The Secret Life of Plants and Trees
Agil Abdullayev, Tatiana Fiodorova-Lefter, Hori Izhaki

An exhibition of the Büchsenhausen Fellowship Program for Art and Theory 2023–24.
curated by: Andrei Siclodi
with:
Agil Abdullayev
Tatiana Fiodorova-Lefter
Hori Izhaki
EXHIBITION DATES:
24 May – 10 August 2024
KUNSTPAVILLON
Rennweg 8a, 6020 Innsbruck
The concluding exhibition of the Büchsenhausen Fellowship Program for Art and Theory 2023-24 explores today’s growing antagonisms and shifts in identity politics. Decolonial
questioning of (post)Soviet identity formation, queer cruising practices in repressive societies, and the (im)possibility of socio-political identity constructions as an Arab Jew in the
context of Israel-Palestine are central themes that unfold in the respective works with the help of and in dialogue with botanical actors.
Büchsenhausen Fellows 2023-24:
Agil Abdullayev is an interdisciplinary artist from Azerbaijan, manifesting their practice through film, paintings, and performance. The semi-biographical practice of Agil examines the not-well-documented queer history of South Caucasus and how socio-political domination has shaped it in Azerbaijan and other South Caucasian countries. Their films read the queer body as an archive that addresses queer anxieties; often referring to escapism and queer utopia, they aim to create a space for possibilities where representations of queer narratives can be disrupted, re-articulated, and reinvented.
Agil holds a BA of Fine Arts from Nottingham Trent University and took part in the Skowhegan School of Painting and Sculpture. They have been awarded by the Prince Claus Foundation and SudKultur Fund and have exhibited at the Liverpool Biennial, The Wrong Biennial, South London Gallery, Photographers’ Gallery, Tate Modern, Asian Art Museum, Peabody Essex Museum, Goethe Institut in Baku and Tbilisi, and MoMA Tbilisi.
https://agilabdullayev.info/
Tatiana Fiodorova-Lefter is an artist, cultural worker, curator, and teacher from the Republic of Moldova. As an artist, she uses a wide variety of media, including drawing, painting, installation, photography, and performance art, makes artist books and realizes interdisciplinary projects. She works with participatory social practices to engage with and comment on contemporary political and social issues. Driven by her interest in social and political history, she focuses on the post-Soviet transition as well as issues of gender and post-Soviet identity, and engages with questions of colonialism and globalization. Positioning herself as a post-socialist subject, the artist relates to a critical discourse for understanding her identity through post-soviet experience in the frame of everyday global coloniality, understood as an integral feature of modernity. According to Fiodorova-Lefter, this subject is placed in a rapidly changing post-capitalist world that has been experiencing colossal, contradictory, and complex transformations for the past three decades. By critically assessing the situation of assigning each person a specific place in the existing world hierarchy, the artist questions her role in this new global world architecture. Since 2008, her work has been presented in solo and group exhibitions and festivals across Europe. In 2023 she created the Nomad Bureau for Art Research – a platform and nomadic artist-run space in Chisinau.

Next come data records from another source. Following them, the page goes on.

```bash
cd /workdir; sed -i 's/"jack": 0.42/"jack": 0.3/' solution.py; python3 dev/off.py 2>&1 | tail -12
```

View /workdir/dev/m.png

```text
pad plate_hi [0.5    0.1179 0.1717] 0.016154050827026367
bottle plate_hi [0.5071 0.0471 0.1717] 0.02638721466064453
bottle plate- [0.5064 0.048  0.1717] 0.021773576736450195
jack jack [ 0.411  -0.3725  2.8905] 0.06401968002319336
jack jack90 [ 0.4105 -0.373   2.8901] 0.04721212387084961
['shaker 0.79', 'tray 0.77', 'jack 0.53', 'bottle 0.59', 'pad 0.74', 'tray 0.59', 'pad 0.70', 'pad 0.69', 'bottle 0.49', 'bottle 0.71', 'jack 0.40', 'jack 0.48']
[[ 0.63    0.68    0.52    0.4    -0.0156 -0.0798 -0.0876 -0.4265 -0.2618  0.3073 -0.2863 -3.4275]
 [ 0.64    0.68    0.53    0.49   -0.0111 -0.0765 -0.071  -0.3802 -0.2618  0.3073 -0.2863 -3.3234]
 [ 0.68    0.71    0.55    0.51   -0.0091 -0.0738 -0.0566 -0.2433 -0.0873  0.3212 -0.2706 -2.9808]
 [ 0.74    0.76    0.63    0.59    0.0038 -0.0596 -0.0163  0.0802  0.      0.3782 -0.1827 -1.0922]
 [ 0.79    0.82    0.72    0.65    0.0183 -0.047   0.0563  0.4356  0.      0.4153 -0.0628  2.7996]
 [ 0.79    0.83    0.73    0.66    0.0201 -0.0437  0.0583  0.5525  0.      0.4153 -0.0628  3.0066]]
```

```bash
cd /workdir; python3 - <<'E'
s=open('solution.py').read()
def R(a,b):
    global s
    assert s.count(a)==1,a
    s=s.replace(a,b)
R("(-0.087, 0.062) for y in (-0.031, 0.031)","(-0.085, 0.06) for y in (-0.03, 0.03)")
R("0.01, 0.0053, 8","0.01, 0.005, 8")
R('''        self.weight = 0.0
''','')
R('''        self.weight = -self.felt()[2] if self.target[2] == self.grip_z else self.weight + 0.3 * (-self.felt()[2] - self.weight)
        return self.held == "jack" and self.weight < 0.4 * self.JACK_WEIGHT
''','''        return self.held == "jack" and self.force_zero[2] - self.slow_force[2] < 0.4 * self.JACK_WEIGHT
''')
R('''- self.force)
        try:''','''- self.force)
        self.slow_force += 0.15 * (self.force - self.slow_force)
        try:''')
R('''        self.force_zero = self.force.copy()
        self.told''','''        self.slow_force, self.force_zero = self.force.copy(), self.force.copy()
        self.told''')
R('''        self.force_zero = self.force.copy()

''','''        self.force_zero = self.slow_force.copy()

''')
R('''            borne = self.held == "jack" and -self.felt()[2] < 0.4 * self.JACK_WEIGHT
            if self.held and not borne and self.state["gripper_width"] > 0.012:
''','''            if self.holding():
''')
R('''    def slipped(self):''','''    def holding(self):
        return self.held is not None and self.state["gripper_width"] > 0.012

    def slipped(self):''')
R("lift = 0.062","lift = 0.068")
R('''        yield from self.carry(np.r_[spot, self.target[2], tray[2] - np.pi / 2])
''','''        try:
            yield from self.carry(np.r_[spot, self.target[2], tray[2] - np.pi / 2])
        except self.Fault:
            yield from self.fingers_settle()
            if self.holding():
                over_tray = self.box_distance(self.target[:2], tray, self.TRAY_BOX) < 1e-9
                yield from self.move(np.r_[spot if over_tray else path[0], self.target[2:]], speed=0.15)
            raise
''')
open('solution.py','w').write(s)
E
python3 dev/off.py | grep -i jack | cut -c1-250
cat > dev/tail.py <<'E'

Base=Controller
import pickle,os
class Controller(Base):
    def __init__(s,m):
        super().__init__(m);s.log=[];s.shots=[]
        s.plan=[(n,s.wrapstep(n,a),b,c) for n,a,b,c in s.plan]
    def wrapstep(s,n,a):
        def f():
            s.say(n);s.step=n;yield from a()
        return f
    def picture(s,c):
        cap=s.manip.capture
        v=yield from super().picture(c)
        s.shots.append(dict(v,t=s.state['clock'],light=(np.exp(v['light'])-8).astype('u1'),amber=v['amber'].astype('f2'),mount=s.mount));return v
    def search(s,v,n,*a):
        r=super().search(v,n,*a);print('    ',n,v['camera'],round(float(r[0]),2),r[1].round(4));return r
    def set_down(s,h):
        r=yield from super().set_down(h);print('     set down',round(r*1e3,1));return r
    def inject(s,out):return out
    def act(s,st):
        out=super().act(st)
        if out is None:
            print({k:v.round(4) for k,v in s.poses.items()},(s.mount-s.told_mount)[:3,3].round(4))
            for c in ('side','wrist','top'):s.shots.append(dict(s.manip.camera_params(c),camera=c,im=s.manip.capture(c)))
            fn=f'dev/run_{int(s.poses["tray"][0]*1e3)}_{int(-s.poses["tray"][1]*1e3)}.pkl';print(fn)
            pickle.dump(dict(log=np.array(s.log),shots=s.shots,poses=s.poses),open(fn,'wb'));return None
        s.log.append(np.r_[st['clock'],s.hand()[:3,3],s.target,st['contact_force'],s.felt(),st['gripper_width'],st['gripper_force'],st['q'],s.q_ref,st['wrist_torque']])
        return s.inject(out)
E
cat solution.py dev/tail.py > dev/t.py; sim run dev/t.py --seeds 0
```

www.tatianafiodorova.wordpress.com
https://www.instagram.com/tfiodorova_lefter/
Hori Izhaki is a multidisciplinary artist from Tel Aviv Jaffa, who is currently based in Berlin. Her work has been shown in solo and group exhibitions in museums, galleries, festivals and art fairs in the Middle East and around Europe, including the Jewish Museum Berlin, Volkskundemuseum Wien and the CLB Gallery Berlin.
With her art, she arrives in temporal mechanisms, structures and arrangements she builds to fall and fail (like any utopia). Inspired by the mechanisms of sociological phenomena, their grounding in social rituals and the possibility to play with them, she investigates issues of identity in relation to memory (collective as personal), colonialism of the (female) body, its representation and trauma.
For Izhaki, nesting her works between disciplines is a choice aiding interrogation. Embracing the unresolvable question of what starts what, the media emerges from the theme and the theme is born from the media. She works with performance, installation, language, video, sculpture and temporarily emerging communities of participation in the intersection between the natural, the technological and the symbolic.